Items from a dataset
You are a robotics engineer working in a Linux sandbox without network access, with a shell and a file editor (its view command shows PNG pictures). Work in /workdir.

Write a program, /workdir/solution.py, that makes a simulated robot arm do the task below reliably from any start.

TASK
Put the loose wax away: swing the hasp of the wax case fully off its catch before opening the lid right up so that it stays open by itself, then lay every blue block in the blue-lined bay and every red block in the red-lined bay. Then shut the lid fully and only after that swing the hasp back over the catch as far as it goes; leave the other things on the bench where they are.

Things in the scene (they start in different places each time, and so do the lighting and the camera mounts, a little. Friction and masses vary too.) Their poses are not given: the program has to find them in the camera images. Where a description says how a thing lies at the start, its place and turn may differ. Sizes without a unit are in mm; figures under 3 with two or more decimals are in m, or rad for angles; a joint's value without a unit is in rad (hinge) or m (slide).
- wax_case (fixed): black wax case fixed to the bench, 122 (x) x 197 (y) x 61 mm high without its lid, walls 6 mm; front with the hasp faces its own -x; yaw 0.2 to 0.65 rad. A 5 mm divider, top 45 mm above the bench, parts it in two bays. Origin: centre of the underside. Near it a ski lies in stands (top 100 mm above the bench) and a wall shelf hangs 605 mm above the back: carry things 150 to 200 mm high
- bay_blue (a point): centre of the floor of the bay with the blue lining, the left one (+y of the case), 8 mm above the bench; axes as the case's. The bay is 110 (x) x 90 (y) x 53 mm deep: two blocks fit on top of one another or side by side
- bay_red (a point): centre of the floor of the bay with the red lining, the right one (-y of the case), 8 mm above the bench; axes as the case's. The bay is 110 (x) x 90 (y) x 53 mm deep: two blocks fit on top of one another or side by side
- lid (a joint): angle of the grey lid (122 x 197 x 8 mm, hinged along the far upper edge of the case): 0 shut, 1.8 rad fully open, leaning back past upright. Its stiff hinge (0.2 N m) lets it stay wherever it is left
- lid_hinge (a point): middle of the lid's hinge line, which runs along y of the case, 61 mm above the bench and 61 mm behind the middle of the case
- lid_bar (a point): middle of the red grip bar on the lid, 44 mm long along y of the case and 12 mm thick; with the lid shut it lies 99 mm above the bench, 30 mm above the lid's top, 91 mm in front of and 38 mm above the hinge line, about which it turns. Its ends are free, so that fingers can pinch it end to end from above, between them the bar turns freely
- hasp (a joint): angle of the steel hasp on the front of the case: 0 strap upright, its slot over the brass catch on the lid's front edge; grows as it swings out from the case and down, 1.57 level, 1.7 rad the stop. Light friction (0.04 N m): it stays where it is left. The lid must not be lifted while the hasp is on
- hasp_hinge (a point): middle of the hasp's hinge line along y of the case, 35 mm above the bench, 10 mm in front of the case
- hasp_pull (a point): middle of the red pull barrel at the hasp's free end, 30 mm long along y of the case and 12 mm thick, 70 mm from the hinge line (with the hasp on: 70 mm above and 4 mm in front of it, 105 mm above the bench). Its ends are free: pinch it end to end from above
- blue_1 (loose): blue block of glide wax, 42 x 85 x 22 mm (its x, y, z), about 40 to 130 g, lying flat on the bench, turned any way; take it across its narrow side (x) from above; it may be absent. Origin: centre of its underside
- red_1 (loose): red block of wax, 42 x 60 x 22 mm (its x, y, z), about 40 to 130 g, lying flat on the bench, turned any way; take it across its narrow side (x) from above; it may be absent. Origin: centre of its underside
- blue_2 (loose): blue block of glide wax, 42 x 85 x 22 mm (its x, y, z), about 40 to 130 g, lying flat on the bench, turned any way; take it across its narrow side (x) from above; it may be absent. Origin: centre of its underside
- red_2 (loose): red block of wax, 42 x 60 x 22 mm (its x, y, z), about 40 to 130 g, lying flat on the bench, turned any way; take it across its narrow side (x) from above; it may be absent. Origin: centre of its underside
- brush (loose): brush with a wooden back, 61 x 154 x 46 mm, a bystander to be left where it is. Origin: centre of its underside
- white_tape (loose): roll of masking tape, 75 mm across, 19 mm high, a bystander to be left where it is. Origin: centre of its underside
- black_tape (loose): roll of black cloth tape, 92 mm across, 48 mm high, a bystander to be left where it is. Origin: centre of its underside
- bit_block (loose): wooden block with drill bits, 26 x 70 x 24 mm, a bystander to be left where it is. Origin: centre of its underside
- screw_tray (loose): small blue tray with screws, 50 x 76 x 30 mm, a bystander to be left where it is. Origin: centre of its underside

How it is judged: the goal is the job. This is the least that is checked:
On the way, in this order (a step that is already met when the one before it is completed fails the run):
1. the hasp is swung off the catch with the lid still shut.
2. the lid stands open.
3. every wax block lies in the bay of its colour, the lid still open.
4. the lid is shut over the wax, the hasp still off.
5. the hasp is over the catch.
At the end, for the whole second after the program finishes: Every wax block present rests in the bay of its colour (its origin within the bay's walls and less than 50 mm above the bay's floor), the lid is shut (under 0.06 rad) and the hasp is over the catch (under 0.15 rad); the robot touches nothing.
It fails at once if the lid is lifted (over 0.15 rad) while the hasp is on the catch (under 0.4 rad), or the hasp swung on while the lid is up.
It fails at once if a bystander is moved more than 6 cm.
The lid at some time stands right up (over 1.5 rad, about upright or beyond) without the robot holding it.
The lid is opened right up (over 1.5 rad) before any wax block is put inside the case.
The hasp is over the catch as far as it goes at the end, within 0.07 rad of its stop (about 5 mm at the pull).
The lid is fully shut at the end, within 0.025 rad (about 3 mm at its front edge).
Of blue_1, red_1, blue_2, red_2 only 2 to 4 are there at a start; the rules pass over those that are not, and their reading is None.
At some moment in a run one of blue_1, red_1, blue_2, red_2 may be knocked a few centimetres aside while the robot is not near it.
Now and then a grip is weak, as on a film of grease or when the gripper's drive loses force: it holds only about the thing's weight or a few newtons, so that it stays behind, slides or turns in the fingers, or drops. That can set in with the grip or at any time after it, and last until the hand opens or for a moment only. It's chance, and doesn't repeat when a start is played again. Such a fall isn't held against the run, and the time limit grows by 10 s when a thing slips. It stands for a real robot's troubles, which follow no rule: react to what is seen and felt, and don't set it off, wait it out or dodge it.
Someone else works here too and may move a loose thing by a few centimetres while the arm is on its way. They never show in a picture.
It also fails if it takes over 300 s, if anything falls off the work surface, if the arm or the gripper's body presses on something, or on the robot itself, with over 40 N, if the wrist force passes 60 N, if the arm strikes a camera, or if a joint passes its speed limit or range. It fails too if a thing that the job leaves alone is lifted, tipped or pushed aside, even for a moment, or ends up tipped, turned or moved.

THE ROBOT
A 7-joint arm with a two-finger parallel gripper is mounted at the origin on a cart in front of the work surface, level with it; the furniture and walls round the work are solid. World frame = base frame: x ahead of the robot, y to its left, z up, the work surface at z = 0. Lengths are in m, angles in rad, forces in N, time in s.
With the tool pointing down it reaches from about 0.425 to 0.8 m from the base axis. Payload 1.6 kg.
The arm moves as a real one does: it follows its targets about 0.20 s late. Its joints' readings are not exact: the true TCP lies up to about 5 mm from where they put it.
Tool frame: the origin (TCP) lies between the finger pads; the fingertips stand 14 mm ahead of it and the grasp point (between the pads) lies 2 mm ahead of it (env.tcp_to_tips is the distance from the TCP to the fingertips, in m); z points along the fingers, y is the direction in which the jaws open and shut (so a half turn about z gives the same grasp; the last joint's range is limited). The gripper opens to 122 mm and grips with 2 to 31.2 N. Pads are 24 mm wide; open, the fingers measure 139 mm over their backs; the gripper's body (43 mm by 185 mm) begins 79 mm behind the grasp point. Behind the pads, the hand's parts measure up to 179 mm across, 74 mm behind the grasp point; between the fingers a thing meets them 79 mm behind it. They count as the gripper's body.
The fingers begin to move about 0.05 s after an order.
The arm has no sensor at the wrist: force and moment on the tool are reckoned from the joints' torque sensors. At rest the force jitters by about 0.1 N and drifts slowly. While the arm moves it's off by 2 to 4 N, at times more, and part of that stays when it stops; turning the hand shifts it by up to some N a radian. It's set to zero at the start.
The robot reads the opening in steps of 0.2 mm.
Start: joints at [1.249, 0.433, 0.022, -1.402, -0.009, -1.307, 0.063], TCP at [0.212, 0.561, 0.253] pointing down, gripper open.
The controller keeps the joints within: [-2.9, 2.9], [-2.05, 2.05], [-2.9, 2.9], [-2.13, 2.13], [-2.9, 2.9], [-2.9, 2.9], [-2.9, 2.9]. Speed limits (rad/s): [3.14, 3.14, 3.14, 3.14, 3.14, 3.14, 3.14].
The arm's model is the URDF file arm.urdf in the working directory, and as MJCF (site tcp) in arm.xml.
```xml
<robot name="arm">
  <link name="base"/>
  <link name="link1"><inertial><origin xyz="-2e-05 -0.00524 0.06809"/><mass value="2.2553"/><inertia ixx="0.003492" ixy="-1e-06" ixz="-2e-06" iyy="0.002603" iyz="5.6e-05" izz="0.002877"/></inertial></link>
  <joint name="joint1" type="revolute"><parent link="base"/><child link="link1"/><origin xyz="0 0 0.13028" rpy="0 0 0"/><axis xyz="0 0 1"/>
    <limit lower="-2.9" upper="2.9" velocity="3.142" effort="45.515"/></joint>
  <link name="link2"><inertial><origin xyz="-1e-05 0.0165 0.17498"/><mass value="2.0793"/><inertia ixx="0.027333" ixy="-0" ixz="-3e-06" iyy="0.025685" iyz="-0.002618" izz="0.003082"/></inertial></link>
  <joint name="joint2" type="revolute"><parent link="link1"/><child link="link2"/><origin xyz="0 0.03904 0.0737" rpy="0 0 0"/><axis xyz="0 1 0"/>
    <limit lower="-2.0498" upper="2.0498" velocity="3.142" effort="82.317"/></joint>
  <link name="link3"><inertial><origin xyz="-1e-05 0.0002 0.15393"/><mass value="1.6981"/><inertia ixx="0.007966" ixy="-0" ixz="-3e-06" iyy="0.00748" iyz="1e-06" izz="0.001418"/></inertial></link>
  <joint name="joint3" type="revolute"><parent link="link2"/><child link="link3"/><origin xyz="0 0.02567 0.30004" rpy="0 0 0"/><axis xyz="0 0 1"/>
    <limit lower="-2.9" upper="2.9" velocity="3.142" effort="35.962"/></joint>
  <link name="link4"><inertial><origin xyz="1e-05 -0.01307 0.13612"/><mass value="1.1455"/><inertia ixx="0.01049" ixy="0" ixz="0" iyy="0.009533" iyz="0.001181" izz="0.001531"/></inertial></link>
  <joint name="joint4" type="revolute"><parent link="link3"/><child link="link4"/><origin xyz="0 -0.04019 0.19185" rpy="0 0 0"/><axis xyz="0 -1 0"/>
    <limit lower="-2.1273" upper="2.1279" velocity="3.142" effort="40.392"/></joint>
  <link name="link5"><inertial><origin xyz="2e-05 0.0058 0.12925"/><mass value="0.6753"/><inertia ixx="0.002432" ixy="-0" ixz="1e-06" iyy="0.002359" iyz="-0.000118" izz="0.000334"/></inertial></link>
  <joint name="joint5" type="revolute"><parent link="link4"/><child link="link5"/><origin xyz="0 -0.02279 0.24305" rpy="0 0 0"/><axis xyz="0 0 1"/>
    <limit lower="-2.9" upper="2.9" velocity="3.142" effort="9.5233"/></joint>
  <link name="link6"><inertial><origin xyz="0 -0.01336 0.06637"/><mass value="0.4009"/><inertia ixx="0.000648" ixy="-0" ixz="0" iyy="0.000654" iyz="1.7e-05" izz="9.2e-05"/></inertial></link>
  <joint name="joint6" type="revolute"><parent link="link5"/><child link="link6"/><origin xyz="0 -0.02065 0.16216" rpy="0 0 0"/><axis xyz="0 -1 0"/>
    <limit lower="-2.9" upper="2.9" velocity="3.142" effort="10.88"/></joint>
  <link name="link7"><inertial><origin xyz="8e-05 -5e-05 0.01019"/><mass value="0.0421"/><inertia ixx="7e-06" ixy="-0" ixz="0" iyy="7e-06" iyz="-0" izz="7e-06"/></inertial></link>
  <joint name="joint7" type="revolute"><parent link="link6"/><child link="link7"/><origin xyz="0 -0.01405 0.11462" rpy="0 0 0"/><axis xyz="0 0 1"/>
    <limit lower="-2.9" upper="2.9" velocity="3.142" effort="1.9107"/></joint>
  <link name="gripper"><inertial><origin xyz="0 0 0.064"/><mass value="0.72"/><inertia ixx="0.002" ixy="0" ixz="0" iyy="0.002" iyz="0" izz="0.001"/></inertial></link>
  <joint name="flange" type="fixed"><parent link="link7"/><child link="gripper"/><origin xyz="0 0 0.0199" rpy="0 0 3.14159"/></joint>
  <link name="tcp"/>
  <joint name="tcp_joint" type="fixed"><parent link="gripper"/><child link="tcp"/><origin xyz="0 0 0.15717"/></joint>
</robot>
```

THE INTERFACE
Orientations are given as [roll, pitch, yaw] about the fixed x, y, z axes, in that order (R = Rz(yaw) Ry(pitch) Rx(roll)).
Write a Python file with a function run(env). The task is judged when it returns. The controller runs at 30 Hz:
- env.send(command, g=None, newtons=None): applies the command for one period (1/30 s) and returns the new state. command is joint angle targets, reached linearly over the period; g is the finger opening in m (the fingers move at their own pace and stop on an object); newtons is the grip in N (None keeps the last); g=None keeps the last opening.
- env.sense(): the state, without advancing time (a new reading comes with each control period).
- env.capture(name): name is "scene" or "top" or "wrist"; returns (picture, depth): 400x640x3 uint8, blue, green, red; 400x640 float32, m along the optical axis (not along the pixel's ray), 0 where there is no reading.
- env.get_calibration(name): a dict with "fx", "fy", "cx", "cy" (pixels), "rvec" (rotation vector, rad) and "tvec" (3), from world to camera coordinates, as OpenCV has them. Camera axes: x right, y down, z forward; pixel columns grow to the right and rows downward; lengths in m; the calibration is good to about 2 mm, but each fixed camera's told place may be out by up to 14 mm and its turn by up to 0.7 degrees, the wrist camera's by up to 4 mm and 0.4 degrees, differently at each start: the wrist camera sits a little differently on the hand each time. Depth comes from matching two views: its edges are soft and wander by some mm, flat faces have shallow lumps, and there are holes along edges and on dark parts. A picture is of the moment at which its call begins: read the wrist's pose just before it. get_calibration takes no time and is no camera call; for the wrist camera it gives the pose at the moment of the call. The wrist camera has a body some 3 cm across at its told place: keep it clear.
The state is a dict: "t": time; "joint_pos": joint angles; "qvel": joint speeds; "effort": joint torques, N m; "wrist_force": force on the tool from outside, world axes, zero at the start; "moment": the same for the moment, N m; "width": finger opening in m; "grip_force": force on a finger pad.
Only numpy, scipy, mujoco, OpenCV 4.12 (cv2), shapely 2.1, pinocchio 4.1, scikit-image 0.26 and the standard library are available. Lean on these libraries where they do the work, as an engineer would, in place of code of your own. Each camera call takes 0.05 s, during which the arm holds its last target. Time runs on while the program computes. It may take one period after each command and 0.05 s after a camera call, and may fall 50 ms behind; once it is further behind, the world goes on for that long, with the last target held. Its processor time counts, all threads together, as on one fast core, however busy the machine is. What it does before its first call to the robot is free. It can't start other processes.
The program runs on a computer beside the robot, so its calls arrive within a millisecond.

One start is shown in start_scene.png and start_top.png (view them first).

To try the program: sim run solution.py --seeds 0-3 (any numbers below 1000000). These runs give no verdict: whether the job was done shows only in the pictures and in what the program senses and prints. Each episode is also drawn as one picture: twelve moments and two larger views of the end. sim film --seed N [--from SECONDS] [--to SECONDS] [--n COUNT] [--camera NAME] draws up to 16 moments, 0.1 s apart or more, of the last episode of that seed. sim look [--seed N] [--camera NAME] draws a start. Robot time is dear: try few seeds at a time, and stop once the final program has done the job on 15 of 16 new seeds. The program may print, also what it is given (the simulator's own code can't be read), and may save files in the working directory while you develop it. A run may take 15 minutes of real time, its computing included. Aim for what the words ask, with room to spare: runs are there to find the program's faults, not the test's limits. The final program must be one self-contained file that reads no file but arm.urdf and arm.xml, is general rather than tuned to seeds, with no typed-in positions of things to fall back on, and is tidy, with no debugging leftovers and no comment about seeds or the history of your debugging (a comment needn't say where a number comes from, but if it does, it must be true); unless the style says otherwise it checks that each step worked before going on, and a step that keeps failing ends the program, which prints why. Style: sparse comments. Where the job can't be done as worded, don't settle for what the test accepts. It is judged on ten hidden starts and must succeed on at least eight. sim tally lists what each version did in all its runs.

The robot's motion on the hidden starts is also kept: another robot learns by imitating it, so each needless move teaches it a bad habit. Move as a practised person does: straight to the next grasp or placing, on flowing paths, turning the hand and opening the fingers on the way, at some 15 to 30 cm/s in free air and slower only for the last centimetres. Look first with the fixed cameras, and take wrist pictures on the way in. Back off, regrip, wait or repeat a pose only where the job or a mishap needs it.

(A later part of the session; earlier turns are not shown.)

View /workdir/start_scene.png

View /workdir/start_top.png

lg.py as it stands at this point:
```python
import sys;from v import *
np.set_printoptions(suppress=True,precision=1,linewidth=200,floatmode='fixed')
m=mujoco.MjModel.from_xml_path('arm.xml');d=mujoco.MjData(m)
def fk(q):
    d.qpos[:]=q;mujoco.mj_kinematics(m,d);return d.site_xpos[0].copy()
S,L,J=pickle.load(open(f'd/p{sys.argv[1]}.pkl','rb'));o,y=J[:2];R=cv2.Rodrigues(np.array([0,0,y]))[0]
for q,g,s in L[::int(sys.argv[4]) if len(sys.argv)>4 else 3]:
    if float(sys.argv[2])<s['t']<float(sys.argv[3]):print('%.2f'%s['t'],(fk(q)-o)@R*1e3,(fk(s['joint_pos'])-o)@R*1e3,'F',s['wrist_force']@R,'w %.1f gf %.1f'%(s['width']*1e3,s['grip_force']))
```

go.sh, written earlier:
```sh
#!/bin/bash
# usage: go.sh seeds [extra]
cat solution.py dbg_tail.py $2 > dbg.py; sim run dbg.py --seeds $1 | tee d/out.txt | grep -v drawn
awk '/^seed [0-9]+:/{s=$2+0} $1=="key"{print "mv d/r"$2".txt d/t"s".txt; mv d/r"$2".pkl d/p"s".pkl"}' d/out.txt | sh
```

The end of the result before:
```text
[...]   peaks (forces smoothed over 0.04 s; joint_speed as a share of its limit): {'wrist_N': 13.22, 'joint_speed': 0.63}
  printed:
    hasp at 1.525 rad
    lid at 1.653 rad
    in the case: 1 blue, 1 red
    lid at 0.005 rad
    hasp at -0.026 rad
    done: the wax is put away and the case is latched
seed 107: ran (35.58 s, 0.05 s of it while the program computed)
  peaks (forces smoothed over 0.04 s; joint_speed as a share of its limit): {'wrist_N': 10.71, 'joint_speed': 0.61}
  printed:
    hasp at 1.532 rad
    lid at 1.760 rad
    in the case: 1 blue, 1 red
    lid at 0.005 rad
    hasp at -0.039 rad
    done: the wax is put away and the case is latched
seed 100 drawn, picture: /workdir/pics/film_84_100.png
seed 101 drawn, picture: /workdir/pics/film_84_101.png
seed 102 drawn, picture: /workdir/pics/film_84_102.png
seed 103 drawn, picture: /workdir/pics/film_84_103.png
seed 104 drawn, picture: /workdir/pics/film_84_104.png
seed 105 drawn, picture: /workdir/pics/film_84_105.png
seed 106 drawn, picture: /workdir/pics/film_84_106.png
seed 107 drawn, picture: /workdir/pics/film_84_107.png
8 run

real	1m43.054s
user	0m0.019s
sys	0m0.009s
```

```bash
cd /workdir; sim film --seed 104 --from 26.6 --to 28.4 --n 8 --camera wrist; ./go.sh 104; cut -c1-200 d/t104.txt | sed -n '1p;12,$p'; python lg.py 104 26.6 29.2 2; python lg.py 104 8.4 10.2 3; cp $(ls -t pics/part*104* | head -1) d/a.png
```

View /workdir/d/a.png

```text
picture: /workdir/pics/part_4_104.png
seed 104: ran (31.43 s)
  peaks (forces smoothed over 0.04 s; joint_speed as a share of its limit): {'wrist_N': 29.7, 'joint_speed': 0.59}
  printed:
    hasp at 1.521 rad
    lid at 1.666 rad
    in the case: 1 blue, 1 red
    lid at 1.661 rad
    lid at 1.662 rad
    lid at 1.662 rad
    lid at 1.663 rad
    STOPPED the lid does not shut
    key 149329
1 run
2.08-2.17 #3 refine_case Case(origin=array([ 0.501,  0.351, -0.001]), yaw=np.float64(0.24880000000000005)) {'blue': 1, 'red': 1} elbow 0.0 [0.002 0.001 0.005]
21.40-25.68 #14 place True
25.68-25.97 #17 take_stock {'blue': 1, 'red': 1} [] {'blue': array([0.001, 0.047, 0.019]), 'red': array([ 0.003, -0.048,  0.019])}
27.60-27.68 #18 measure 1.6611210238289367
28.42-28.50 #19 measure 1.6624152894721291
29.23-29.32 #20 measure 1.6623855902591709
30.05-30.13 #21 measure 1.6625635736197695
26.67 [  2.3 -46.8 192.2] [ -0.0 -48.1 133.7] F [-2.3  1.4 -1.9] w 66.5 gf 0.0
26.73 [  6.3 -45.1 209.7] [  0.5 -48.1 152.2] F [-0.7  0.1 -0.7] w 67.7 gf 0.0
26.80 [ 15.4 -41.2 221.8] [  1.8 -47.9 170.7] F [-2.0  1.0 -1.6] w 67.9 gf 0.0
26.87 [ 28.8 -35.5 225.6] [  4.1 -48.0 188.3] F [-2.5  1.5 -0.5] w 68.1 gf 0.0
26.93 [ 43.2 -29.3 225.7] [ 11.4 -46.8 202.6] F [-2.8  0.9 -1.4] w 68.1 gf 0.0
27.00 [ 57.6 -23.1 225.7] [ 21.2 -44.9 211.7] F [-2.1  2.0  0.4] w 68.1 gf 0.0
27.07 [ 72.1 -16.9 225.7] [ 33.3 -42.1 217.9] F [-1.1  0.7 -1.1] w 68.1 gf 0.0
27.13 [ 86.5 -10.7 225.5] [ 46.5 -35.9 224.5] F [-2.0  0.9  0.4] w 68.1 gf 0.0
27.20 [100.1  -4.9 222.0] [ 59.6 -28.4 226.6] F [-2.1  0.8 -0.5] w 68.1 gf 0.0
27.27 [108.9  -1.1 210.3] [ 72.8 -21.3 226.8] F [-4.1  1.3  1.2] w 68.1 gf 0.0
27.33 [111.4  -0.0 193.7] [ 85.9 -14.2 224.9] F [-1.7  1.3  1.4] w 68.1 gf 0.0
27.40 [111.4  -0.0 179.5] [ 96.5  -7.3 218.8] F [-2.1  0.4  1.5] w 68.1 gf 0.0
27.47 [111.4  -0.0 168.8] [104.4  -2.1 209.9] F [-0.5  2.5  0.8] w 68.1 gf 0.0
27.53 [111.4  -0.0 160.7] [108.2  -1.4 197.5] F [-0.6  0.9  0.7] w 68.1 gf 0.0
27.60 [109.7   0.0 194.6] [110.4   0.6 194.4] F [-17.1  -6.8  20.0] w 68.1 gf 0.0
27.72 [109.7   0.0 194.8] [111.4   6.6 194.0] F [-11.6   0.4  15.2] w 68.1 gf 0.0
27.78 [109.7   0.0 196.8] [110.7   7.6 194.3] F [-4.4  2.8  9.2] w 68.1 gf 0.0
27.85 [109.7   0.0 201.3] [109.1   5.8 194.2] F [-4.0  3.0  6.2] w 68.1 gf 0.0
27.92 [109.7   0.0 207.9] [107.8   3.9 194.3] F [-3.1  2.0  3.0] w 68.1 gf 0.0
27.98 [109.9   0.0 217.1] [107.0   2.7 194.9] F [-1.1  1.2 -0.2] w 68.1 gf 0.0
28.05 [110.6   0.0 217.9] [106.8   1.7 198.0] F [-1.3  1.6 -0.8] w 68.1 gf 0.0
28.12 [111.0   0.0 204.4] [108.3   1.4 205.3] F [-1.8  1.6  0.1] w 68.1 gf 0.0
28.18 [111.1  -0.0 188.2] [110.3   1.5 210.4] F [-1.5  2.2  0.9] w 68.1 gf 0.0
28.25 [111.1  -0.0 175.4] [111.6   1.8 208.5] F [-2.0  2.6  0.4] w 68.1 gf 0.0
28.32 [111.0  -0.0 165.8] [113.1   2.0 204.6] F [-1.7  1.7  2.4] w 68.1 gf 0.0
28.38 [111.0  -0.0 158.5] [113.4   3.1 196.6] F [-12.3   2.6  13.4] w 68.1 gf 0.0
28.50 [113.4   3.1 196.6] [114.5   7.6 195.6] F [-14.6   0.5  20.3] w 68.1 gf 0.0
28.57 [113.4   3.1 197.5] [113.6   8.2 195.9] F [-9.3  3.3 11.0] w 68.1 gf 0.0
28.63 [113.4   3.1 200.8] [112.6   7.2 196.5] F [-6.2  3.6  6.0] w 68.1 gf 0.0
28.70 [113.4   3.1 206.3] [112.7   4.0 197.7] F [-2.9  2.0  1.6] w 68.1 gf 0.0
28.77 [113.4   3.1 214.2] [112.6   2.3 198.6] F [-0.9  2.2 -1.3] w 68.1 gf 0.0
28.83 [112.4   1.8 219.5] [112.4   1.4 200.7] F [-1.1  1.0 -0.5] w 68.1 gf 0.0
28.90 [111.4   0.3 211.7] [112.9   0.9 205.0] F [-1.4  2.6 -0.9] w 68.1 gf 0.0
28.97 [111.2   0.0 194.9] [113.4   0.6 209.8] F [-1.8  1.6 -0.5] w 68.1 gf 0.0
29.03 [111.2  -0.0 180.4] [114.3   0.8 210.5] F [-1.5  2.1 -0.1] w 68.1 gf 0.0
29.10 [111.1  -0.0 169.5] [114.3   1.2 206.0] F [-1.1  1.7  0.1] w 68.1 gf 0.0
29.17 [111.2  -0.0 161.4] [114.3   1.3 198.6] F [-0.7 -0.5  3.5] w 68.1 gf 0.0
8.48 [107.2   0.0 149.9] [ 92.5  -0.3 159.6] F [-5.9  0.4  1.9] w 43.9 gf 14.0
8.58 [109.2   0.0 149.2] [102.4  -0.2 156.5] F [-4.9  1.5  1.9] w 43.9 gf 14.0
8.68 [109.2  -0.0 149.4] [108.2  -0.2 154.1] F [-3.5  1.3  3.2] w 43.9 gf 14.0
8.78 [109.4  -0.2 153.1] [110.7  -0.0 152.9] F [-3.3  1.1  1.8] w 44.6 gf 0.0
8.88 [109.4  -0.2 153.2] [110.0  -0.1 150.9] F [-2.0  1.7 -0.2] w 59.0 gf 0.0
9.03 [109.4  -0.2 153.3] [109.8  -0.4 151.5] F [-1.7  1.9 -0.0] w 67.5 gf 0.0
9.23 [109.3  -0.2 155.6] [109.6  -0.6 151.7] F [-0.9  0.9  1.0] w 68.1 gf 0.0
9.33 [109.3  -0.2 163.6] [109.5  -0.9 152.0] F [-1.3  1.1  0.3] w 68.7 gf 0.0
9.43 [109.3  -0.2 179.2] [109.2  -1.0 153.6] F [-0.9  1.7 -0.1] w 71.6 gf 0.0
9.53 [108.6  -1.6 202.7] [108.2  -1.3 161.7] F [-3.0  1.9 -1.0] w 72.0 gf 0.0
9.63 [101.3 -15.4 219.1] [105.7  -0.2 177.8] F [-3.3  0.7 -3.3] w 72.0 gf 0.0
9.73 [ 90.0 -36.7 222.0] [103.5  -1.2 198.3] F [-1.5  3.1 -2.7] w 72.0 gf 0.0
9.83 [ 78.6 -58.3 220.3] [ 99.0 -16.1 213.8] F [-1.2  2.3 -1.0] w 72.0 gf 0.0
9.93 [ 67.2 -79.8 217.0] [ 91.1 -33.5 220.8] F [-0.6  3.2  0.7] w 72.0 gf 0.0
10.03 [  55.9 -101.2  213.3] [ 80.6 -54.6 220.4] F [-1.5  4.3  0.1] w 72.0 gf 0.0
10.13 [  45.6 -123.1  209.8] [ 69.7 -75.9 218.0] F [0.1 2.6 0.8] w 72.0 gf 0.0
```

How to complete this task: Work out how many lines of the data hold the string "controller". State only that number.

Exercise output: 2